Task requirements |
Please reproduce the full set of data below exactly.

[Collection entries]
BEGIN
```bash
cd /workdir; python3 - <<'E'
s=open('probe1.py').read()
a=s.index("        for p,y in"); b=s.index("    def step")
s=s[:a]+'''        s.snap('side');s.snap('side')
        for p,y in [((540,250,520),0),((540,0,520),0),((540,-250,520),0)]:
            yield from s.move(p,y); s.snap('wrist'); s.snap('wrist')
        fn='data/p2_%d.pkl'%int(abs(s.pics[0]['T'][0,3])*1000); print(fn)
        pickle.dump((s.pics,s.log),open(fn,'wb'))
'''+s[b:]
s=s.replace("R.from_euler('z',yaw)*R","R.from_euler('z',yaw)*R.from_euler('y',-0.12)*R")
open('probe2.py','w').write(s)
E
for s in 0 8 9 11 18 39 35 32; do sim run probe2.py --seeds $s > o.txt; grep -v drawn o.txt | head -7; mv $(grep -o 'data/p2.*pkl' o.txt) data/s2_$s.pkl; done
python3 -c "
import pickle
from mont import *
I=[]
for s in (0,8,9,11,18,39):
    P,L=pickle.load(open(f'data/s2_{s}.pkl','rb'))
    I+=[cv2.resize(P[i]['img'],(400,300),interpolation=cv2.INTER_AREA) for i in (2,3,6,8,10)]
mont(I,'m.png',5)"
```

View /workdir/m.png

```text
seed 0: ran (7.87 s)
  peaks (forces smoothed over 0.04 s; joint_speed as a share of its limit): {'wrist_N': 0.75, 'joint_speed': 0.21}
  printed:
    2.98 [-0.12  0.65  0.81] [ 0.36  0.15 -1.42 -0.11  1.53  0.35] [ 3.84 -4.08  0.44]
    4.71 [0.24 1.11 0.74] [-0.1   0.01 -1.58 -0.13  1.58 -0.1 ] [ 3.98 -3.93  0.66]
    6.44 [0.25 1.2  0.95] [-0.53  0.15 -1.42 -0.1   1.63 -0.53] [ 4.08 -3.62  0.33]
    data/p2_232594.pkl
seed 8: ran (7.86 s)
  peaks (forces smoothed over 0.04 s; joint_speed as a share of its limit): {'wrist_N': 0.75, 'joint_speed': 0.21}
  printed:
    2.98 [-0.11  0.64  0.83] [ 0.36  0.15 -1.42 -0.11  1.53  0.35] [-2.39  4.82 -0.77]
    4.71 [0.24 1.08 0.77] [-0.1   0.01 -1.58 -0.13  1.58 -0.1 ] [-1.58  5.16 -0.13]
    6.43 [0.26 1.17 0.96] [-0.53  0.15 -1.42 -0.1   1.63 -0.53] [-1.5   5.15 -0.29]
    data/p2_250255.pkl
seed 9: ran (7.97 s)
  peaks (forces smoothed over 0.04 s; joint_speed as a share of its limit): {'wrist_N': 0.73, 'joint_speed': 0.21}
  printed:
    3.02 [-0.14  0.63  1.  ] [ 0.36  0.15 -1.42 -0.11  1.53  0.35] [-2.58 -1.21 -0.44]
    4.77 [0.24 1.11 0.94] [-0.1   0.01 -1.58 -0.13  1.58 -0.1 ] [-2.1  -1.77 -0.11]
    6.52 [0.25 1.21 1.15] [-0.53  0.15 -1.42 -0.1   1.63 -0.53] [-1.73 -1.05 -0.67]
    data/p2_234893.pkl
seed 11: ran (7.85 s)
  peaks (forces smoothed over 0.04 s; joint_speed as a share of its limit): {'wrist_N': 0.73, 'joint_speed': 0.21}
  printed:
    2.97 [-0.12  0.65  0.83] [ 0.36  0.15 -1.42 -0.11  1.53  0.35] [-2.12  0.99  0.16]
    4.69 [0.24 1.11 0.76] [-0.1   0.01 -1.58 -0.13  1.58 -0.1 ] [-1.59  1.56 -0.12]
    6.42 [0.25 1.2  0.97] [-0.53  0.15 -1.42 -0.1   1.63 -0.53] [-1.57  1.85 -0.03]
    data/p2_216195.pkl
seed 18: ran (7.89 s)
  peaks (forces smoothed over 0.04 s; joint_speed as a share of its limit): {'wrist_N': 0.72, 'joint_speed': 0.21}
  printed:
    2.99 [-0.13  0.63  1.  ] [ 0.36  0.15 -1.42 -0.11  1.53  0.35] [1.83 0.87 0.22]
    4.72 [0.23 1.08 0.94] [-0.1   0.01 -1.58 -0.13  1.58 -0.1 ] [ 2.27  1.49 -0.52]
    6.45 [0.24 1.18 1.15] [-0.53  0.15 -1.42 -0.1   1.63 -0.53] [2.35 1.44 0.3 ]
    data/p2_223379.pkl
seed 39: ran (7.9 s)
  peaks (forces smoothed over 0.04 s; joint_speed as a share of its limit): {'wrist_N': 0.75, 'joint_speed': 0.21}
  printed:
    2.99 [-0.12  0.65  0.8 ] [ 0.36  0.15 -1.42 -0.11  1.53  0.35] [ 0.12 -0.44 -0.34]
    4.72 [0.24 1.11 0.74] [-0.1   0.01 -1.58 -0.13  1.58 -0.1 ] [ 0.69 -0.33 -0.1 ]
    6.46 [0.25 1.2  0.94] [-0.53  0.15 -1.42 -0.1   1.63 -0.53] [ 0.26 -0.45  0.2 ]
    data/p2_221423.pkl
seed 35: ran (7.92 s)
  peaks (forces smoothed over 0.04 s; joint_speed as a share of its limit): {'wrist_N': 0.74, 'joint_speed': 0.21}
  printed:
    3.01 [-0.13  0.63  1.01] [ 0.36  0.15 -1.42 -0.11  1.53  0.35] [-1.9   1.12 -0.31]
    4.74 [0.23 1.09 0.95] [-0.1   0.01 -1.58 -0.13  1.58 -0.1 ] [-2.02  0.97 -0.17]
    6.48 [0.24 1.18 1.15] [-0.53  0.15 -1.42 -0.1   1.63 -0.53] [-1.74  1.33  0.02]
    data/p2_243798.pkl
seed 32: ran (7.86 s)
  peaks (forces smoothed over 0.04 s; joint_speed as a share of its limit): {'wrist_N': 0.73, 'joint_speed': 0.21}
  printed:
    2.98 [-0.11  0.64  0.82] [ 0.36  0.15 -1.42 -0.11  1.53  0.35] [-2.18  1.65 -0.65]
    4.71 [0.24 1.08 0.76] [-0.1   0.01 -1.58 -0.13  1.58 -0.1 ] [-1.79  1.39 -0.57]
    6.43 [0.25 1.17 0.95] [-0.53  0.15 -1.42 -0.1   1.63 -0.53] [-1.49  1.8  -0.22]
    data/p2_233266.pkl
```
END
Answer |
```bash
cd /workdir; python3 - <<'E'
s=open('probe1.py').read()
a=s.index("        for p,y in"); b=s.index("    def step")
s=s[:a]+'''        s.snap('side');s.snap('side')
        for p,y in [((540,250,520),0),((540,0,520),0),((540,-250,520),0)]:
            yield from s.move(p,y); s.snap('wrist'); s.snap('wrist')
        fn='data/p2_%d.pkl'%int(abs(s.pics[0]['T'][0,3])*1000); print(fn)
        pickle.dump((s.pics,s.log),open(fn,'wb'))
'''+s[b:]
s=s.replace("R.from_euler('z',yaw)*R","R.from_euler('z',yaw)*R.from_euler('y',-0.12)*R")
open('probe2.py','w').write(s)
E
for s in 0 8 9 11 18 39 35 32; do sim run probe2.py --seeds $s > o.txt; grep -v drawn o.txt | head -7; mv $(grep -o 'data/p2.*pkl' o.txt) data/s2_$s.pkl; done
python3 -c "
import pickle
from mont import *
I=[]
for s in (0,8,9,11,18,39):
    P,L=pickle.load(open(f'data/s2_{s}.pkl','rb'))
    I+=[cv2.resize(P[i]['img'],(400,300),interpolation=cv2.INTER_AREA) for i in (2,3,6,8,10)]
mont(I,'m.png',5)"
```

View /workdir/m.png

```text
seed 0: ran (7.87 s)
  peaks (forces smoothed over 0.04 s; joint_speed as a share of its limit): {'wrist_N': 0.75, 'joint_speed': 0.21}
  printed:
    2.98 [-0.12  0.65  0.81] [ 0.36  0.15 -1.42 -0.11  1.53  0.35] [ 3.84 -4.08  0.44]
    4.71 [0.24 1.11 0.74] [-0.1   0.01 -1.58 -0.13  1.58 -0.1 ] [ 3.98 -3.93  0.66]
    6.44 [0.25 1.2  0.95] [-0.53  0.15 -1.42 -0.1   1.63 -0.53] [ 4.08 -3.62  0.33]
    data/p2_232594.pkl
seed 8: ran (7.86 s)
  peaks (forces smoothed over 0.04 s; joint_speed as a share of its limit): {'wrist_N': 0.75, 'joint_speed': 0.21}
  printed:
    2.98 [-0.11  0.64  0.83] [ 0.36  0.15 -1.42 -0.11  1.53  0.35] [-2.39  4.82 -0.77]
    4.71 [0.24 1.08 0.77] [-0.1   0.01 -1.58 -0.13  1.58 -0.1 ] [-1.58  5.16 -0.13]
    6.43 [0.26 1.17 0.96] [-0.53  0.15 -1.42 -0.1   1.63 -0.53] [-1.5   5.15 -0.29]
    data/p2_250255.pkl
seed 9: ran (7.97 s)
  peaks (forces smoothed over 0.04 s; joint_speed as a share of its limit): {'wrist_N': 0.73, 'joint_speed': 0.21}
  printed:
    3.02 [-0.14  0.63  1.  ] [ 0.36  0.15 -1.42 -0.11  1.53  0.35] [-2.58 -1.21 -0.44]
    4.77 [0.24 1.11 0.94] [-0.1   0.01 -1.58 -0.13  1.58 -0.1 ] [-2.1  -1.77 -0.11]
    6.52 [0.25 1.21 1.15] [-0.53  0.15 -1.42 -0.1   1.63 -0.53] [-1.73 -1.05 -0.67]
    data/p2_234893.pkl
seed 11: ran (7.85 s)
  peaks (forces smoothed over 0.04 s; joint_speed as a share of its limit): {'wrist_N': 0.73, 'joint_speed': 0.21}
  printed:
    2.97 [-0.12  0.65  0.83] [ 0.36  0.15 -1.42 -0.11  1.53  0.35] [-2.12  0.99  0.16]
    4.69 [0.24 1.11 0.76] [-0.1   0.01 -1.58 -0.13  1.58 -0.1 ] [-1.59  1.56 -0.12]
    6.42 [0.25 1.2  0.97] [-0.53  0.15 -1.42 -0.1   1.63 -0.53] [-1.57  1.85 -0.03]
    data/p2_216195.pkl
seed 18: ran (7.89 s)
  peaks (forces smoothed over 0.04 s; joint_speed as a share of its limit): {'wrist_N': 0.72, 'joint_speed': 0.21}
  printed:
    2.99 [-0.13  0.63  1.  ] [ 0.36  0.15 -1.42 -0.11  1.53  0.35] [1.83 0.87 0.22]
    4.72 [0.23 1.08 0.94] [-0.1   0.01 -1.58 -0.13  1.58 -0.1 ] [ 2.27  1.49 -0.52]
    6.45 [0.24 1.18 1.15] [-0.53  0.15 -1.42 -0.1   1.63 -0.53] [2.35 1.44 0.3 ]
    data/p2_223379.pkl
seed 39: ran (7.9 s)
  peaks (forces smoothed over 0.04 s; joint_speed as a share of its limit): {'wrist_N': 0.75, 'joint_speed': 0.21}
  printed:
    2.99 [-0.12  0.65  0.8 ] [ 0.36  0.15 -1.42 -0.11  1.53  0.35] [ 0.12 -0.44 -0.34]
    4.72 [0.24 1.11 0.74] [-0.1   0.01 -1.58 -0.13  1.58 -0.1 ] [ 0.69 -0.33 -0.1 ]
    6.46 [0.25 1.2  0.94] [-0.53  0.15 -1.42 -0.1   1.63 -0.53] [ 0.26 -0.45  0.2 ]
    data/p2_221423.pkl
seed 35: ran (7.92 s)
  peaks (forces smoothed over 0.04 s; joint_speed as a share of its limit): {'wrist_N': 0.74, 'joint_speed': 0.21}
  printed:
    3.01 [-0.13  0.63  1.01] [ 0.36  0.15 -1.42 -0.11  1.53  0.35] [-1.9   1.12 -0.31]
    4.74 [0.23 1.09 0.95] [-0.1   0.01 -1.58 -0.13  1.58 -0.1 ] [-2.02  0.97 -0.17]
    6.48 [0.24 1.18 1.15] [-0.53  0.15 -1.42 -0.1   1.63 -0.53] [-1.74  1.33  0.02]
    data/p2_243798.pkl
seed 32: ran (7.86 s)
  peaks (forces smoothed over 0.04 s; joint_speed as a share of its limit): {'wrist_N': 0.73, 'joint_speed': 0.21}
  printed:
    2.98 [-0.11  0.64  0.82] [ 0.36  0.15 -1.42 -0.11  1.53  0.35] [-2.18  1.65 -0.65]
    4.71 [0.24 1.08 0.76] [-0.1   0.01 -1.58 -0.13  1.58 -0.1 ] [-1.79  1.39 -0.57]
    6.43 [0.25 1.17 0.95] [-0.53  0.15 -1.42 -0.1   1.63 -0.53] [-1.49  1.8  -0.22]
    data/p2_233266.pkl
```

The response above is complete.